PACBI [1 October 2009] - Since its founding in 2004, PACBI has advocated a boycott of Israeli academic and cultural institutions, based on the premise that these institutions are complicit in the system of oppression that has denied Palestinians their basic rights guaranteed by international law.  

 

UPDATED GUIDELINES: https://bdsmovement.net/pacbi/academic-boycott-guidelines

 

PACBI [1 October 2009] - Since its founding in 2004, PACBI has advocated a boycott of Israeli academic and cultural institutions, based on the premise that these institutions are complicit in the system of oppression that has denied Palestinians their basic rights guaranteed by international law.  

This position is in line with the authoritative call by the Palestinian Council for Higher Education for "non-cooperation in the scientific and technical fields between Palestinian and Israeli universities"[1].  Academic institutions in particular are part of the ideological and institutional scaffolding of the Zionist colonial project in Palestine, and as such are deeply implicated in maintaining the structures of domination over the Palestinian people.  Since its founding, the Israeli academy has cast its lot with the hegemonic political-military establishment in Israel, and notwithstanding the efforts of a handful of principled academics, carries on business-as-usual in support of the status quo.
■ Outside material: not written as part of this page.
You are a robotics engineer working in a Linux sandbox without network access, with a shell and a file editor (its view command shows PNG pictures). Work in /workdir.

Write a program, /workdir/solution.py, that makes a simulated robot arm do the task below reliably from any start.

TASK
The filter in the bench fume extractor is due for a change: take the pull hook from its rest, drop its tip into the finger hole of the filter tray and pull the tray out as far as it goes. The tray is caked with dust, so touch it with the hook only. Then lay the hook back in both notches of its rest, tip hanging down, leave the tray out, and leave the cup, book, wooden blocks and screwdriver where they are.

The beginnings of the academic boycott of Israel can be traced to 2002, the year in which Israel launched its destructive assault upon Palestinian cities, towns, refugee camps and villages, targeting the institutions of Palestinian society and wreaking havoc on communities, residential neighborhoods, and urban infrastructure. The April 2002 statement by 120 European academics and researchers urging the adoption of a moratorium on EU and European Science Foundation support for Israel was followed by a number of pro-boycott initiatives in the same year by academics in the USA, France, Norway, and Australia. Particularly noteworthy have been the annual congresses of UK academics’ unions, where boycott-related resolutions have been debated and passed since 2002. PACBI’s key partner in the UK, BRICUP [2] has been instrumental in the ongoing struggle to popularize the academic boycott in the union movement in the UK and beyond.

In October 2003, the first Palestinian Call for Boycott was issued by a group of Palestinian academics and intellectuals in the diaspora and the occupied Palestinian Territory.  Building on all previous boycott initiatives, PACBI issued its Call for an Academic and Cultural Boycott of Israel in Ramallah in 2004, providing the Palestinian reference for a steadily growing and sustainable institutional academic boycott effort throughout the world.  The lethal Israeli assault on the Gaza Strip in December 2008-January 2009 served as a catalyst for further activism, and the period since then has witnessed a tremendous growth of initiatives in the spirit of BDS and targeting Israeli academic institutions.  Such efforts have come from Australia, Canada, Norway, Sweden, Scotland, Lebanon, Spain and the United States.  Particularly encouraging has been the founding of the US Campaign for the Academic and Cultural boycott of Israel (USACBI), inspired by PACBI and basing itself upon the PACBI Call.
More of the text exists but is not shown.